There’s been a lot of talk lately in the science fiction and fantasy community about “strong” female characters, with various authors weighing in about how to write them, what they are, and why the term is flawed in the first place. There are discussions of deadly tropes and how to avoid them. This is all fine, and I agree with the points made for the most part; the last thing we need is a rehash of eyerollingly blatant male fantasies. But with all the focus on writing techniques on the one hand, and political imperatives on the other, I wonder if we’re not losing sight of the big picture.

Just as I don’t imagine most women want to be thought of as “female writers,” the idea of “female characters” as a category for discussion seems problematic. That this category continues to thrive, and to spawn essays and blog posts—including this one!—points directly to the underlying problem: we are issuing prescriptive Do’s and Don’ts about the depiction of women as if they are a separate, exotic species. There is of course good reason for this—frequently in fiction, and in genre fiction in particular, women are depicted as alien beings, even when it’s with the best of intentions.

. . . .

There is an uncomfortable feeling in online discussions about how to write “female characters” that some are squinting hard in their attempt to see women as people, while others are approaching the subject with the dutiful submission we bring to a meal of thrice-washed organic kale. One subset wants writing tips on how to take on the otherworldly she-goddess; another wants to make sure we are doing feminism properly. The first reminds me of Robert Jordan’s Wheel of Time, where through innumerable books and sexual experiences, the male characters never cease to lament their inability to understand women. As to the second, well, I think feminism is complex, and what constitutes a feminist character should be part of an ongoing dialogue, not a set of precepts sealed in blood. It is also individual: Lisbeth Salander annoyed the hell out of me, but for others she was empowering…and I’m not out to argue someone out of their empowerment. At twenty-one I found Joss Whedon’s Buffy empowering, and I know that is not for everyone.
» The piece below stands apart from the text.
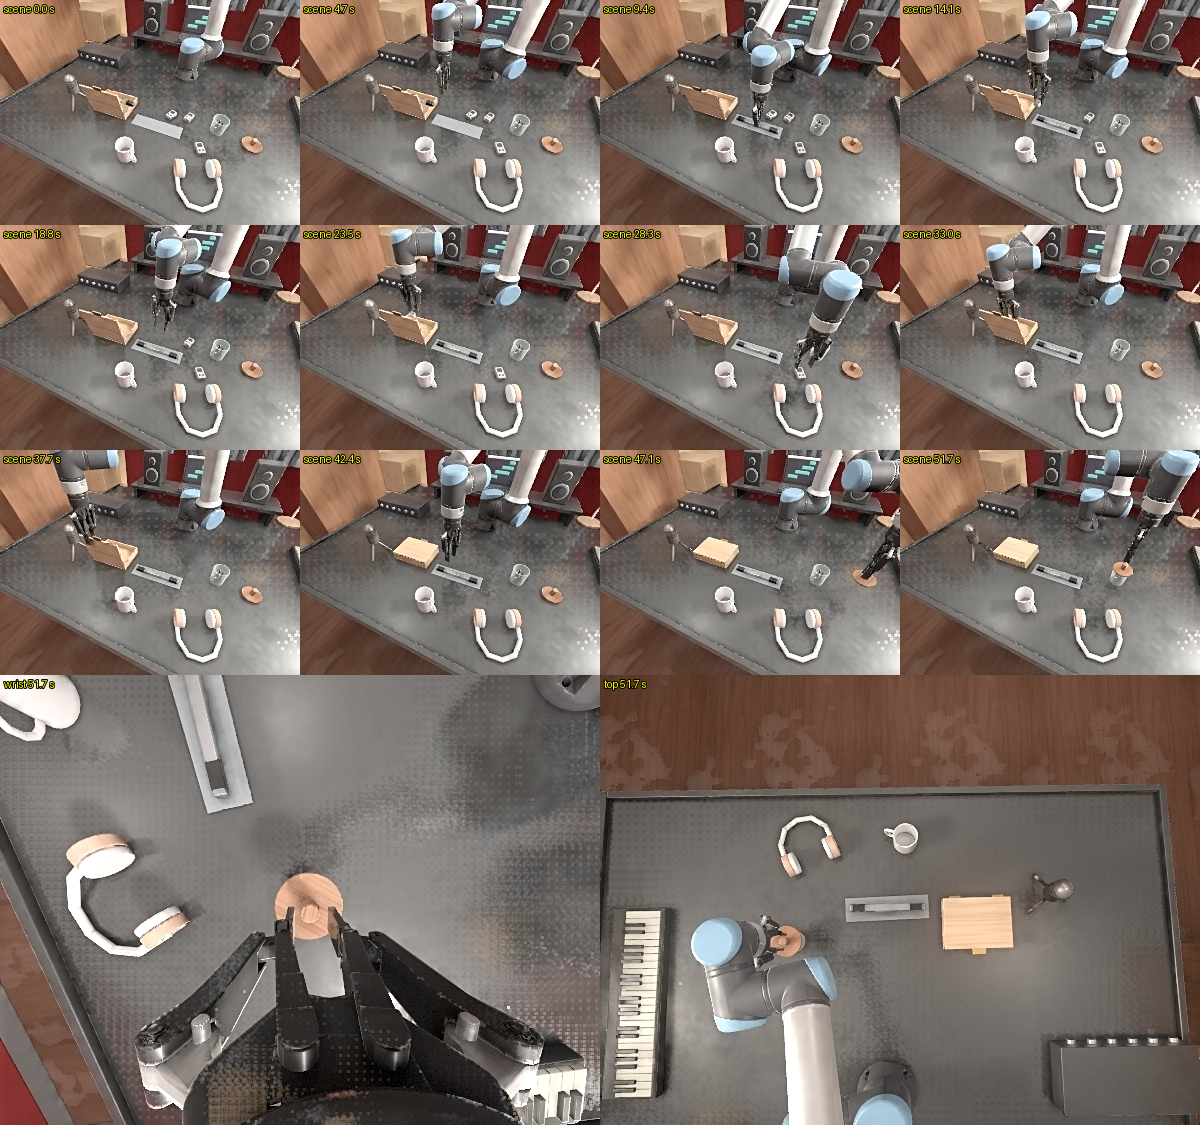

What I think is missing from some of these discussions is: writing a fully realized character of any gender requires one trait above all others, and that is empathy. When a female character goes off the rails, it is often because the author experienced a failure of imagination; while he could imagine all the emotions a man might feel in a similar situation—and in the case of literary fiction written by men, this is often recounted in great detail—he has neglected to understand his female characters in the same way. Instead there is a hyperawareness of her beauty and sexiness even from her own perspective, such as in Jeffrey Eugenides’ The Marriage Plot; an inability to grasp how the character might experience life from the inside. I think when male authors make this mistake it’s because they forget we don’t see ourselves the way they see us. I don’t want to go so far as to call this a lack of empathy, but it is certainly a failure of imagination.

Link to the rest at Tor.com and thanks to HN for the tip.

Characters, Fantasy/SciFi

28 Comments to “Oh No, She Didn’t: The Strong Female Character, Deconstructed”

  1. …and in genre fiction in particular, women are depicted as alien beings, even when it’s with the best of intentions.

    Wait. You mean women aren’t alien beings?

    Sorry. Couldn’t resist 😉

    • Considering that no mere male has ever managed to guess what they mean by what they say or do …

      One of my stories even warns the male readers not to try to argue ‘logic’ (or anything else) with them:

      Alex chuckled with the rest of them when Garrek gave her a dirty look. “You forgot the third rule,” he said with a grin. At Garrek’s confused look, he said, “Neal warned us male types of the three rules to get along with females. Rule one, she is always right. Rule two, when they are wrong, refer to rule one.”

      “And rule three?” Garrek asked with a grin.

      “If you ever find yourself winning an argument with them, apologize immediately!”

      • Goodness, Allen, words fail me. Perhaps you should get acquainted with a few women – you never know, you might like them.

        • Well, I did kinda leave off what came before and after what I quoted you. 😉 :

          .

          “I feel I wear too many hats sometimes. The captain and quartermaster are done for the evening. As chief engineer, I’ve also checked over the repairs you helped the twins with, a very nice job by the way. With those ‘easy’ jobs out of the way, I’m just got the more challenging ones to do.”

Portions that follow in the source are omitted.